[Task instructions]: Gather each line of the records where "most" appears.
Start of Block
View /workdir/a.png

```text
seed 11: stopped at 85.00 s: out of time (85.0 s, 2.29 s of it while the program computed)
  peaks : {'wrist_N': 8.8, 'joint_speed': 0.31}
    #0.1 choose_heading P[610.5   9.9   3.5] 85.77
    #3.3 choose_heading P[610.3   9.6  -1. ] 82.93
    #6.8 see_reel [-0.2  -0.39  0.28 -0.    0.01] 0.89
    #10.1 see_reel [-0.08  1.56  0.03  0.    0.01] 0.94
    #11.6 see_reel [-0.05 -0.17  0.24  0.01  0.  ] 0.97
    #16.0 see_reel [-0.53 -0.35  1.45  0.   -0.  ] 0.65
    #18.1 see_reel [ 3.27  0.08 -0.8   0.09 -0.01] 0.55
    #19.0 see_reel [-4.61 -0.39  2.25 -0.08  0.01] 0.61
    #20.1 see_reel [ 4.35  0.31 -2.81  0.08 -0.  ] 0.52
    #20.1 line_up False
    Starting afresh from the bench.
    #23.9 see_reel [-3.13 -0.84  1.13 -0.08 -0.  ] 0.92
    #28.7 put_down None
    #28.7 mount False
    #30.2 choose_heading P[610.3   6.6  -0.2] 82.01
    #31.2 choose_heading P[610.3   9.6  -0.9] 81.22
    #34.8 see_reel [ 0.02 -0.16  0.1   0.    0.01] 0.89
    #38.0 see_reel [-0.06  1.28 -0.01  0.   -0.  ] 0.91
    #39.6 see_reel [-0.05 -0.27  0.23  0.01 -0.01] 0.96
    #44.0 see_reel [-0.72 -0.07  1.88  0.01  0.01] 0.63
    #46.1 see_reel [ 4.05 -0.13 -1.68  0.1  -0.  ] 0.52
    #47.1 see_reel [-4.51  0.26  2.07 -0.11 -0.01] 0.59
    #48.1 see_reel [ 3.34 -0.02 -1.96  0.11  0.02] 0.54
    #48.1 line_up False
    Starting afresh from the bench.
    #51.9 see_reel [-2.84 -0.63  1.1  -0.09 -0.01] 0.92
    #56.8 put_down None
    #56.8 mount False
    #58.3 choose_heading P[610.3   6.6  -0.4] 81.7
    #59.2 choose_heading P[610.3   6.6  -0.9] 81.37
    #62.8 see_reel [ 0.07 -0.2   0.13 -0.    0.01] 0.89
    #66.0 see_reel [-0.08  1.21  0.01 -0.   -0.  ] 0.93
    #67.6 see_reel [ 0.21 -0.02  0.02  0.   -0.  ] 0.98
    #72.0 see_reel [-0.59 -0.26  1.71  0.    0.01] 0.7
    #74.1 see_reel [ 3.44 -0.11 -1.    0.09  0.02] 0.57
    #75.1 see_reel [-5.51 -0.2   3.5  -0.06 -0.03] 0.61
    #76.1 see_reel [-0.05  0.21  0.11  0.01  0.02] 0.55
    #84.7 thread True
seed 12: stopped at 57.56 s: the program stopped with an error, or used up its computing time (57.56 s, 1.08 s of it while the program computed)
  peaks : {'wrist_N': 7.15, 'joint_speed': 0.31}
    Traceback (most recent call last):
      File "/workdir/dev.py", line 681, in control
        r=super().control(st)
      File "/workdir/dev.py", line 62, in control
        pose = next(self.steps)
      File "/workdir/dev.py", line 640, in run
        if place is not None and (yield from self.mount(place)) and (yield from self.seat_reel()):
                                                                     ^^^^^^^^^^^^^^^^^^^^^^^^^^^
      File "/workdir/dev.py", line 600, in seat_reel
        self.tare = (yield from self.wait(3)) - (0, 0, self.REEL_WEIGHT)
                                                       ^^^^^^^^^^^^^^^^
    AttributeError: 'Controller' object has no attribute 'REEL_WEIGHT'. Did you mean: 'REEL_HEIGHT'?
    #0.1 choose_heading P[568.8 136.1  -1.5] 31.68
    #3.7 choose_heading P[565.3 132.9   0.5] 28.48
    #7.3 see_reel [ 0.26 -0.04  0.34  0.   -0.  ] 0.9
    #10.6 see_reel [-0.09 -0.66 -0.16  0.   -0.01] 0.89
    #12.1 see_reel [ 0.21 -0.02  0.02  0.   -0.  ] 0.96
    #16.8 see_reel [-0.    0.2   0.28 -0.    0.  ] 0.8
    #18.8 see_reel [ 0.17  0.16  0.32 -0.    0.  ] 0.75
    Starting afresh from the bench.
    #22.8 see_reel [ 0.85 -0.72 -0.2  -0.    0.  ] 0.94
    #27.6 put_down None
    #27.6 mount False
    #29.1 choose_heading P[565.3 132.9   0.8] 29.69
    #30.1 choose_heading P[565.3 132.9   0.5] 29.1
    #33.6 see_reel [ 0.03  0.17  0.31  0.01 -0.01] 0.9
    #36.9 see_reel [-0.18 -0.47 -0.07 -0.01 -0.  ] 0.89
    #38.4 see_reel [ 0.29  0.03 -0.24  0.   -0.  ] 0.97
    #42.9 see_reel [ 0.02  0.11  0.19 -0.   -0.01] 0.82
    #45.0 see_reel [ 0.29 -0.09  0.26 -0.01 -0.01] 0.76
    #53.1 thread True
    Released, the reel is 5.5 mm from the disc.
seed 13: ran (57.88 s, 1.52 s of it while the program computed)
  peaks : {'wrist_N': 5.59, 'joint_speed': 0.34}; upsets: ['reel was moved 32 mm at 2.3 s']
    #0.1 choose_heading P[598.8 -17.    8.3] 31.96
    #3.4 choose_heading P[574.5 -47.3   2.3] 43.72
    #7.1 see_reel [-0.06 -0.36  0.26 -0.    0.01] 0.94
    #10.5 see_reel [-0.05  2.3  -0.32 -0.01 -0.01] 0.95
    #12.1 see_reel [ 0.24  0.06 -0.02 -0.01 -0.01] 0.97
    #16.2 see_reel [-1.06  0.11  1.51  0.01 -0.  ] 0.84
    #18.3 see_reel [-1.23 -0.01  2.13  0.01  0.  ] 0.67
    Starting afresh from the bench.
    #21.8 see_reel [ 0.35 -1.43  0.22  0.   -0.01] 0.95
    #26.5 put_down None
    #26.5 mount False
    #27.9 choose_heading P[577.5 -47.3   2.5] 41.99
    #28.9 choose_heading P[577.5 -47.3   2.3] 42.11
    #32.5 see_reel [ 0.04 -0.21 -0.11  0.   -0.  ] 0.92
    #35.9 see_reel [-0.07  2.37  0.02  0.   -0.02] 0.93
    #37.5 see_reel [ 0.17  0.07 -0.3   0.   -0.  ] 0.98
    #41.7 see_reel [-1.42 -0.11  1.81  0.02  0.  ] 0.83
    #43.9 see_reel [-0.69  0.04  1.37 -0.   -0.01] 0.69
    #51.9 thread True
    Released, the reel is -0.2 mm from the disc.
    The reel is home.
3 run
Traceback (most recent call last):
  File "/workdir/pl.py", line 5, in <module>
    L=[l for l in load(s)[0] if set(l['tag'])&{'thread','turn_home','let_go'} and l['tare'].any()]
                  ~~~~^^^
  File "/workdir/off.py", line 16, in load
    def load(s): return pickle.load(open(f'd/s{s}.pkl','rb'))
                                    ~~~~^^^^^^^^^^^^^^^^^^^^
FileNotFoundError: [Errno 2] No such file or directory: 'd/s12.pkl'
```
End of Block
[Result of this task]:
    Traceback (most recent call last):
Traceback (most recent call last):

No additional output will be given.